Le journaliste, Bougrara, convient que « tout indique que la crise durera jusqu’en 2023, date de la tenue d’élections législatives, ce qui pourrait conduire à un changement de Premier ministre et de gouvernement, y compris une révision des positions de Pedro Sanchez et du ministre des Affaires étrangères José Manuel Alparis » sur le Sahara Occidental.

Bougrara a déclaré : « L’Espagne a beaucoup perdu dans les aspects économiques et commerciaux, en particulier dans les domaines de la céramique, du poisson, de la viande et des produits textiles, ce qui a amené les chambres d’industrie espagnoles à se plaindre de la baisse de exportations vers l’Algérie, et de là la perte du deuxième client commercial de l’Espagne en Afrique, où les exportations espagnoles vers l’Algérie oscillent entre 1,5 et 2 milliards d’euros, et le volume des échanges atteint 8 milliards d’euros.

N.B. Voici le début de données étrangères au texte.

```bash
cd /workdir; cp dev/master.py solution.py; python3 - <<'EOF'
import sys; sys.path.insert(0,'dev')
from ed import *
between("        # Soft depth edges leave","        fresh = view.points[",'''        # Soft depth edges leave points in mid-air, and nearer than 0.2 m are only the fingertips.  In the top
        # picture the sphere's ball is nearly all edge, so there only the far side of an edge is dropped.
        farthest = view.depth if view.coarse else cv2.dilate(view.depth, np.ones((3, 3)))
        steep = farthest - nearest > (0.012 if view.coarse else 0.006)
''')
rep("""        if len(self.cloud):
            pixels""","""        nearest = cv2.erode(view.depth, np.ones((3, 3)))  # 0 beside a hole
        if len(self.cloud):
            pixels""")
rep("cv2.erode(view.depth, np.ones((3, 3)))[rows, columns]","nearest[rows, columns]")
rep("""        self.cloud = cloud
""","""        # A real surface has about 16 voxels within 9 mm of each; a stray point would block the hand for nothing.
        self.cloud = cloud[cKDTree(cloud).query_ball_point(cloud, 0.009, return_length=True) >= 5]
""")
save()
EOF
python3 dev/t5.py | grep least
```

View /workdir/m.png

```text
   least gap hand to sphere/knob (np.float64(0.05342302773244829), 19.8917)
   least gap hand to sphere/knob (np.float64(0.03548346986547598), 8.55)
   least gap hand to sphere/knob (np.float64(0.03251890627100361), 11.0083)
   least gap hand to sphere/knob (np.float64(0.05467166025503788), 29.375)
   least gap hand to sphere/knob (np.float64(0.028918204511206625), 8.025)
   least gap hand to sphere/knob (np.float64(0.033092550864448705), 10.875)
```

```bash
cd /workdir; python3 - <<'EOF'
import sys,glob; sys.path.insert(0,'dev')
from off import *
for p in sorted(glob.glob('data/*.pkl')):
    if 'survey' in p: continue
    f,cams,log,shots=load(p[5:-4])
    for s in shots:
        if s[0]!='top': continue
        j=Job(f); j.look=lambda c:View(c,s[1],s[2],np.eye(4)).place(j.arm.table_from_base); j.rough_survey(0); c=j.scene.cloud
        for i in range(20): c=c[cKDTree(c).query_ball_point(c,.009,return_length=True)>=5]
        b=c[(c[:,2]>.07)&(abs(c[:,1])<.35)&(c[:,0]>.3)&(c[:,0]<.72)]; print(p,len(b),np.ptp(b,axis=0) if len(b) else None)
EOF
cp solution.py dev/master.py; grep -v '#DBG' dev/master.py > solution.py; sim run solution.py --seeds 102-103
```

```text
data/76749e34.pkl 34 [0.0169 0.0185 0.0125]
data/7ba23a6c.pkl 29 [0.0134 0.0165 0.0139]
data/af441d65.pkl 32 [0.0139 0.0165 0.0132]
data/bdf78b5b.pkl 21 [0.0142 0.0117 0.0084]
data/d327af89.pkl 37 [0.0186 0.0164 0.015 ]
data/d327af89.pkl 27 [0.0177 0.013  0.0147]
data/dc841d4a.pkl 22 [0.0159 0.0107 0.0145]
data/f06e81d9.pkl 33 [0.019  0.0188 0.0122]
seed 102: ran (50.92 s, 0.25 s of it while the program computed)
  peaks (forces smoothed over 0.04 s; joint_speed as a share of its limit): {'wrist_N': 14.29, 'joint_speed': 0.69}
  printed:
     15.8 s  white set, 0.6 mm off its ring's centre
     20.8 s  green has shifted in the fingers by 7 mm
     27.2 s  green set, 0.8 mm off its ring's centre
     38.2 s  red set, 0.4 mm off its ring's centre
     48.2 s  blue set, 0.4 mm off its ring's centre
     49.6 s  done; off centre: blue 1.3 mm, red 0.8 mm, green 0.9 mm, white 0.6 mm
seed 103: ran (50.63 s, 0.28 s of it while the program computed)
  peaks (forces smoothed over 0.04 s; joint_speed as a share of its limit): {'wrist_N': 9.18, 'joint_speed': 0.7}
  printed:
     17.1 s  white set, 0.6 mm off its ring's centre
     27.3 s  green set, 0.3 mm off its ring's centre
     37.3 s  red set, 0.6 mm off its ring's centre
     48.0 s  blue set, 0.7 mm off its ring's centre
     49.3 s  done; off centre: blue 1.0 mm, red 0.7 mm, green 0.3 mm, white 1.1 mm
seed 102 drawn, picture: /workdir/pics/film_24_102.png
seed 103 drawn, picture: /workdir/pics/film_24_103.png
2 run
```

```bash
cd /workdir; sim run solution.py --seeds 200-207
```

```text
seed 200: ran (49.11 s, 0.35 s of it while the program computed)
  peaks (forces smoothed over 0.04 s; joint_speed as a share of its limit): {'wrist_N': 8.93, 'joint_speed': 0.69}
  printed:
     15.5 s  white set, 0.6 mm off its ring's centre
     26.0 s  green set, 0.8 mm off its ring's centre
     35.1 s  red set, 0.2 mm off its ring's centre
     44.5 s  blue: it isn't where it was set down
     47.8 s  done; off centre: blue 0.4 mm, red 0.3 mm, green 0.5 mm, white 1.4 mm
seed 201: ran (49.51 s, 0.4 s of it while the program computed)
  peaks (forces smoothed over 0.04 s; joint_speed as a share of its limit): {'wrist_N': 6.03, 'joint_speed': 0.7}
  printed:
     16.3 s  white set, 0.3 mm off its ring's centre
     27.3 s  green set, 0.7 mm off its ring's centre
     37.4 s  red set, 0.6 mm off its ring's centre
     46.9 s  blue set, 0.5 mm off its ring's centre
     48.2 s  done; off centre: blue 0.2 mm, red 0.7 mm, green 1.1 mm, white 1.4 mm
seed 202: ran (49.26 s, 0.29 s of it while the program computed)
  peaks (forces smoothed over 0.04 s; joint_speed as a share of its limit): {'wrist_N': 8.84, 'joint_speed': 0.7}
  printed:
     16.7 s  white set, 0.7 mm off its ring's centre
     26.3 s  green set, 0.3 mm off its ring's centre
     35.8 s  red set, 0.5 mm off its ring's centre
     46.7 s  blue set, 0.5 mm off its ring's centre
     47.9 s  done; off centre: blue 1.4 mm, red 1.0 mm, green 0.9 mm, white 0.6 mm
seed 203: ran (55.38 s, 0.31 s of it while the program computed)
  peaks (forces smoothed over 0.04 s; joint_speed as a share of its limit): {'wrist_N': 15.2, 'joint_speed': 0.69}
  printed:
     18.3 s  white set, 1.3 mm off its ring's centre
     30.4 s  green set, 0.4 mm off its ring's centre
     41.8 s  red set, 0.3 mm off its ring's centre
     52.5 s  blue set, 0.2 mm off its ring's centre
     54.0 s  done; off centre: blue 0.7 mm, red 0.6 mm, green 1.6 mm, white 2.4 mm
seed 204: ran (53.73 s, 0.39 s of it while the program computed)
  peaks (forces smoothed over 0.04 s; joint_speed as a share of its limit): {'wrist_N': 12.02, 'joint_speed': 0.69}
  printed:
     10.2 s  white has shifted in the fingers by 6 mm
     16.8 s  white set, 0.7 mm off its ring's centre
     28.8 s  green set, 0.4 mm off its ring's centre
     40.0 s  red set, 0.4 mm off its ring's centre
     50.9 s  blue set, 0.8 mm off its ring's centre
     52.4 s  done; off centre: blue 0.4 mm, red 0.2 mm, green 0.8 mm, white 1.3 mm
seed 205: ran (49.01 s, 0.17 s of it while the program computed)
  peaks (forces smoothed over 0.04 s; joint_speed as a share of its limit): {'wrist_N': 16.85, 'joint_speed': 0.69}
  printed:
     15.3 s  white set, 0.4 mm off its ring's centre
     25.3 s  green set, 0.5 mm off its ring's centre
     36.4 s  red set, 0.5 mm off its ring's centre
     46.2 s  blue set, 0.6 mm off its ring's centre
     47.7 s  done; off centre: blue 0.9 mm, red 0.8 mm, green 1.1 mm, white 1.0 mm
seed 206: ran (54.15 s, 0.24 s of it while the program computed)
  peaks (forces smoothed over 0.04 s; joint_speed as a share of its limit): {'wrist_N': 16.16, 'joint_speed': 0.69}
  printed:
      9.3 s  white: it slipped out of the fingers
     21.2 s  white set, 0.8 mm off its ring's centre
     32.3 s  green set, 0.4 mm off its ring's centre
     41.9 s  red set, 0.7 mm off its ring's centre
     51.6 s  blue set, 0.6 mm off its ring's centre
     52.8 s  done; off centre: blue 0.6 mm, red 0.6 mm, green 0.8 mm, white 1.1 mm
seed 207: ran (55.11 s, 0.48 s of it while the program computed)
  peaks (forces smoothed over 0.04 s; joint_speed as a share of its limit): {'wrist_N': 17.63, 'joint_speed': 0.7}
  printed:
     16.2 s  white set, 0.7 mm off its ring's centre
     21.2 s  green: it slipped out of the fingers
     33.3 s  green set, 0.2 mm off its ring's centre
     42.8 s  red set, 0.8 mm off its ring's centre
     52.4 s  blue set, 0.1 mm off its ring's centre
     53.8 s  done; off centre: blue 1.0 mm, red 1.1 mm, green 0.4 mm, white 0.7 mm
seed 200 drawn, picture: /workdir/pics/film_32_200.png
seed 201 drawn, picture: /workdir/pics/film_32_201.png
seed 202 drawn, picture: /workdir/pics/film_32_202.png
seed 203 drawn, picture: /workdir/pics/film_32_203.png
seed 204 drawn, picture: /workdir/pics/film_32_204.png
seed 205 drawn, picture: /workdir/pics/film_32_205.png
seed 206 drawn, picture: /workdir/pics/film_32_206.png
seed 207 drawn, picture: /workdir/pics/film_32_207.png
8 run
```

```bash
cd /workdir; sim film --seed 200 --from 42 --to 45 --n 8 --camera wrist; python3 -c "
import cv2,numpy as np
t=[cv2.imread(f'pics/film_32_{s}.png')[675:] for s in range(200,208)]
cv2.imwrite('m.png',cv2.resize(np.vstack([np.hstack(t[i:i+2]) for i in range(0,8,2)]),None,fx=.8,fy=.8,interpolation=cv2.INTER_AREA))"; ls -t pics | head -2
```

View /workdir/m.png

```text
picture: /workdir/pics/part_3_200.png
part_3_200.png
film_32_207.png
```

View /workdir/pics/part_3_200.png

Les pertes économiques s’accumulent toujours sans perspective de solution, et les pertes de céramique ont atteint 30 millions d’euros dans la filière espagnole, tandis que côté algérien, le département hispano-algérien s’attend à ce que les pertes atteignent 650 millions d’euros, une estimation basée sur les chiffres des exportations de l’Espagne. qui ont été enregistrés l’année dernière, selon un journal espagnol.

Le seul produit exempté de l’interdiction est le gaz, bien que les importations d’Algérie vers l’Espagne aient également diminué de manière significative.

Walid Kabir estime que la réduction des quantités de gaz algérien vers l’Espagne en fermant le gazoduc Maghreb-Europe a coûté à l’Algérie l’influence qu’elle exerçait dans la décision politique européenne.

Walid Kabir reconnaît que malgré toute cette incertitude dans les relations, l’affaire pourrait se terminer et l’Algérie nommer ou renvoyer son ambassadeur à Madrid s’il est certain que l’Espagne ne reviendra pas sur sa position concernant le Sahara.

L’Algérie est en colère contre l’Espagne depuis que le Premier ministre socialiste Pedro Sanchez a décidé en mars de soutenir le plan d’autonomie du Maroc pour le Sahara occidental, l’ancienne colonie espagnole, afin de mettre fin à une crise diplomatique de près d’un an entre Madrid et Rabat.

En réponse, l’Algérie a suspendu le 8 juin le traité d’amitié, puis l’Association professionnelle des banques et établissements financiers a interdit toutes les transactions avec l’Espagne.